Thursday Update

Good Afternoon,

The shock of record heat in LA is still felt even though the heat has departed. Spot gas remains remarkable strong inside Socal despite moderate demand.

This is a new dashboard which returns System Demand and Receipts for PG&E and Socal Gas. Note Socal’s receipts are up, but demand is way below last summer’s levels. You don’t see that in SCG’s price:

Prices soared following last Friday’s heat but as the heat dissipated the price premiums lingered, despite weak gas demand. Perhaps in anticipation of new heat?

In the next go-round, the entire WECC will be warm, and the load-center cities are hot. Perhaps those gas price premiums are valid?

It seems the entire WECC spot gas has firmed, even AECO doubled in price from a week ago. Citygate remains the premium hub and with more heat en route that won’t change.

Even SP’s heat rate has rallied in the last couple of days, now it’s clearing at 13k, and the weather cooled.

Power Demand

MidC’s loads rallied hard off of warm weather, and those temperatures will keep climbing and stay hot for what looks like most of the month. We’d be nervous about short BOM positions here, either LL or HL.

NP’s loads rallied off of last week’s quite cold weather. The seven-day outlook is slightly above average but days 7-12 have some very hot weather, potentially.

Temperatures will continue sliding at Burbank into next week, then stage a rally. This one forecast that isn’t in sync with NOAA’s 6-10 day; in the latter, the LA Basin bakes.

The Phoenix forecast is the most anomalous of all and is 5-10 degrees cooler than average. Vegas, on many days, is warmer than Phoenix. Week-on-week loads at Palo are also off and will stay weak well into next week.

Generation

Peak solar at SP is off 1500 MWs from a week earlier. Wind is sketchy, as usual.

Note the huge rally in NP’s gas burn, and MidC’s, yet SP has barely returned to last summer’s levels. Though NP’s loads don’t reflect that level of gas burn, they do when you consider the amount of energy that is flowing into SP via Path 26.

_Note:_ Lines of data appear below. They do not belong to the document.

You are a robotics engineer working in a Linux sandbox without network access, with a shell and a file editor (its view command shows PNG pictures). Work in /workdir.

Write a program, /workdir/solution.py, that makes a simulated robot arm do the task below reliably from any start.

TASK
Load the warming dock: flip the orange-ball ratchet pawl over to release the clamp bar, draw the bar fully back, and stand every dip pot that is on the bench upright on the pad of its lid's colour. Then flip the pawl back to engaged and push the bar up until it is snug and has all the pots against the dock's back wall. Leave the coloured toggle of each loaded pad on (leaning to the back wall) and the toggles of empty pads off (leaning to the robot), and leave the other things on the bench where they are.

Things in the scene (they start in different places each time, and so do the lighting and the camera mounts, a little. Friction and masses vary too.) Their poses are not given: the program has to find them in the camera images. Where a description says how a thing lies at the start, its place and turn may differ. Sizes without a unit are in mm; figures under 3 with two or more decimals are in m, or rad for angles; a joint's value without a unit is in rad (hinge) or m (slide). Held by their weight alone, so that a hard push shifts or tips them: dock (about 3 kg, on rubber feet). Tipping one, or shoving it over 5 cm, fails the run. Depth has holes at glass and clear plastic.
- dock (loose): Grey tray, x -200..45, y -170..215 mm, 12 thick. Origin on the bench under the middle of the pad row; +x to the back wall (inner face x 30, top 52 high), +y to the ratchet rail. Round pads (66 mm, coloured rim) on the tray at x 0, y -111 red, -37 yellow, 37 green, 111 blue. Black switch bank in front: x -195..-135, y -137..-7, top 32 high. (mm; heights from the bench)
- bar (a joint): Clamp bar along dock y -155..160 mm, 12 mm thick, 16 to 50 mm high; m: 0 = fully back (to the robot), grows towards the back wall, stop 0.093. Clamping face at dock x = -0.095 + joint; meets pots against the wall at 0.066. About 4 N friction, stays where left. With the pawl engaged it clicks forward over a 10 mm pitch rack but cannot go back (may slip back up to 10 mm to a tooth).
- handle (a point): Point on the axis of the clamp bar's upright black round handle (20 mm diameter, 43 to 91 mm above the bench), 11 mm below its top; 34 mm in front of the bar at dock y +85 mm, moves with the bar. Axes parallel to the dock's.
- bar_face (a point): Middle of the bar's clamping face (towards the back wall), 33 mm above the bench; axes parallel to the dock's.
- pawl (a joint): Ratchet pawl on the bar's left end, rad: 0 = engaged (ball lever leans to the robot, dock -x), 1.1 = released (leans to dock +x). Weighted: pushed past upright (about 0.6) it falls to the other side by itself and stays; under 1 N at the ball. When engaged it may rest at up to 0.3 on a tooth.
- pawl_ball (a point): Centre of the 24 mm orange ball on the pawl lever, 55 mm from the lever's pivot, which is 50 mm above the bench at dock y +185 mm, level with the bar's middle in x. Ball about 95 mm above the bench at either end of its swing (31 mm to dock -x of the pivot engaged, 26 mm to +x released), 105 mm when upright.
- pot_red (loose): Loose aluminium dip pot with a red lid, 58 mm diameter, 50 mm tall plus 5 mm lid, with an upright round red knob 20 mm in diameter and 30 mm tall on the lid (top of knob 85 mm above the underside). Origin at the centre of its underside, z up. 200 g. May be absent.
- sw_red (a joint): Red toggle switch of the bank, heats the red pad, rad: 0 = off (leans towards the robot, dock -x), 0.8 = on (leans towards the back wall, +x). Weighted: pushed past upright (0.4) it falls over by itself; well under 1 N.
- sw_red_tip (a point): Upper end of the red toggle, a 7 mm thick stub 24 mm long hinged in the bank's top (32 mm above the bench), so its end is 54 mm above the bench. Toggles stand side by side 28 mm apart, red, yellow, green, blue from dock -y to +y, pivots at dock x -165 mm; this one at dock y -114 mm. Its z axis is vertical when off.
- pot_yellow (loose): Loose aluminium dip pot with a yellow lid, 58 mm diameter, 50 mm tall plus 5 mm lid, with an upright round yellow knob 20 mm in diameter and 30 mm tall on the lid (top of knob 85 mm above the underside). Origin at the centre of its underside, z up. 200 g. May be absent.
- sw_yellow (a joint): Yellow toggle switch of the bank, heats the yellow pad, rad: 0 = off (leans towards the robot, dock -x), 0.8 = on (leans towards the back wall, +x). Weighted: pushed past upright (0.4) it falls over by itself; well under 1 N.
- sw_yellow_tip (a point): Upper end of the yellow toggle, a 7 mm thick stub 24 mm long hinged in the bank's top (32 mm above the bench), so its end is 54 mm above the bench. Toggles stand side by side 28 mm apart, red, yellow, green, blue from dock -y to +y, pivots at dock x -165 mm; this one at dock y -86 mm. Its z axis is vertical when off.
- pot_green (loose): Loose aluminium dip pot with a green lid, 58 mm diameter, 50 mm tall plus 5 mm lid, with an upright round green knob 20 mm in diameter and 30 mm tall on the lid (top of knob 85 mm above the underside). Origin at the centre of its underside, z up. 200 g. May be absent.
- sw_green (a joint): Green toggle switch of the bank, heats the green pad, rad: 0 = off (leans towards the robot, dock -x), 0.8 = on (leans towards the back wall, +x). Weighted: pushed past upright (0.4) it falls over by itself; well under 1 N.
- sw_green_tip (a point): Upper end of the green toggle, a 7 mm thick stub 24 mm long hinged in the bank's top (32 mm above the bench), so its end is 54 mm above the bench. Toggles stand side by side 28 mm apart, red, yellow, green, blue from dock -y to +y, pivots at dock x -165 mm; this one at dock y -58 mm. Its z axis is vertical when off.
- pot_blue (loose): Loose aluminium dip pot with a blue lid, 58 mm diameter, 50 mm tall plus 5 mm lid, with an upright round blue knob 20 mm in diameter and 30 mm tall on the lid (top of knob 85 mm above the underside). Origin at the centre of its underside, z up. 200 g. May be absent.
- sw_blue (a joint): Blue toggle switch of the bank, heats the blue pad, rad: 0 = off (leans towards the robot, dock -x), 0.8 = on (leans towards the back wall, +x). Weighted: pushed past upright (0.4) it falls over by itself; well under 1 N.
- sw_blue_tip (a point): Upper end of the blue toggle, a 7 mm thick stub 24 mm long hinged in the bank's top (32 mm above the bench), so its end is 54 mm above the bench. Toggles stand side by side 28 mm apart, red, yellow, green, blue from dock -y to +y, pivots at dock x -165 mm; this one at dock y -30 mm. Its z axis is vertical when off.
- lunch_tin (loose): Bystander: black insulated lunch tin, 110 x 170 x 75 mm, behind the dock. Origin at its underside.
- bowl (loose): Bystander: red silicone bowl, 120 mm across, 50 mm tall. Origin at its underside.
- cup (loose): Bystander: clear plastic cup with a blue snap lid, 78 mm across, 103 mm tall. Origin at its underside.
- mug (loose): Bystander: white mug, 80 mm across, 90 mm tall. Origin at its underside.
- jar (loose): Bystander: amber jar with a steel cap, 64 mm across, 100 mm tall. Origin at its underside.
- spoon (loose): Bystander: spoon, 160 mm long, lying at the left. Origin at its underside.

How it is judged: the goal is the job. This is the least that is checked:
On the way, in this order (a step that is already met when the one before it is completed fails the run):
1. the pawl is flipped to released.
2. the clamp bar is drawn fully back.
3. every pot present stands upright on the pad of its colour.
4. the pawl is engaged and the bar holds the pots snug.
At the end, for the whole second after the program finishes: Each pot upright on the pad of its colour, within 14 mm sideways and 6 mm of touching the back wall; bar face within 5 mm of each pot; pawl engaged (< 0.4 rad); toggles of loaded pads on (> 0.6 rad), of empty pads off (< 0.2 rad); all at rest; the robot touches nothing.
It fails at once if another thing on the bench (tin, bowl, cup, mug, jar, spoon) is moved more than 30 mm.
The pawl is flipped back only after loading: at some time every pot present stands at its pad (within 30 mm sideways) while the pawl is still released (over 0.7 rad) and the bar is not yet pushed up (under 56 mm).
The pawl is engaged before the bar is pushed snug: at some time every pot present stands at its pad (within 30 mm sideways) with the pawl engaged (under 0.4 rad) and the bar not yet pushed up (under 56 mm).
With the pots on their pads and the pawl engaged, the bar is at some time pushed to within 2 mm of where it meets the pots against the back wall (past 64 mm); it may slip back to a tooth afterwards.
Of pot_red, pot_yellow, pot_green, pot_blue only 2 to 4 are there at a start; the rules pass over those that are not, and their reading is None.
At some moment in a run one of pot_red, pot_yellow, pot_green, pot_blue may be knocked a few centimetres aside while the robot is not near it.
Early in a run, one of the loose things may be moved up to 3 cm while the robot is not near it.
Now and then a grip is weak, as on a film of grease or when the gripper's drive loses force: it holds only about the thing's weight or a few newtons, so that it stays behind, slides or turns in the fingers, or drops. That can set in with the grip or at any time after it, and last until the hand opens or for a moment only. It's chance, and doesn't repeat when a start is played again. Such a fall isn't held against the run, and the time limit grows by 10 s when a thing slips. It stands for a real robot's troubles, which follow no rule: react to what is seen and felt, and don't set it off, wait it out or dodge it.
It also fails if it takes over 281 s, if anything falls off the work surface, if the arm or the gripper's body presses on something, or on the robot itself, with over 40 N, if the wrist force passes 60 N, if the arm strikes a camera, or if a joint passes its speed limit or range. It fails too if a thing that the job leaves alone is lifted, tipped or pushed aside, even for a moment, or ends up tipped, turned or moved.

NP was the only ISO hub to show a change in gas outages. All of the change was the loss of the Russel Creek Energy Center plant:

Hydro

Lake Roosevelt is full, so storage drama is over for the next six months. Shaping drama is just beginning, note the violent swings of the last two days.  On Tuesday, the plant swung 150kcfs from HE02 to HE14. All of which suggests further tightening in the off-peak markets as ever decreasing hydro is needed to meet peak loads. Remember, loads are rallying over the next week.

Arrow’s flows remain at 60kcfs while net flows at Brilliant continue to fall.

All inflows into Coulee are in freefall, but those rivers are soon to reach their base flows and won’t decline further.

Flows on the Snake and Columbia mainstems are flat to slightly off, but we’d expect these to stabilize off of regulated flows.

The River Forecast Center’s ten-day has some cuts in the back end, not sure if those are just shaping into the weekend, Not the general decline across the ten-day.

California rivers are low; most are well below normal. The Pit and Cherry Creek are shaping hard.

Peak ISO hydro energy is creeping up, note the steady increase in peak energy since March. This suggests firm shaping and reservoir drawdowns.

Transmission

Flows from Canada into the USA are averaging over 1200 aMW and today hit yearly highs. Flows on the NOB are mostly maxed out while the COB hasn’t hit TTC in weeks. Path 15 flows are the lowest in months while Path 26 are at their highest. Even Palo is sending big energy into the ISO across all hours.

Conclusions

The WECC is tightening, especially at the MidC. The high-pressure systems are building which could bring extreme heat back to LA. This time, however, will be different because the rest of the WECC will be much tighter. Of course, everything is relative to price, but we’ll see stronger cash.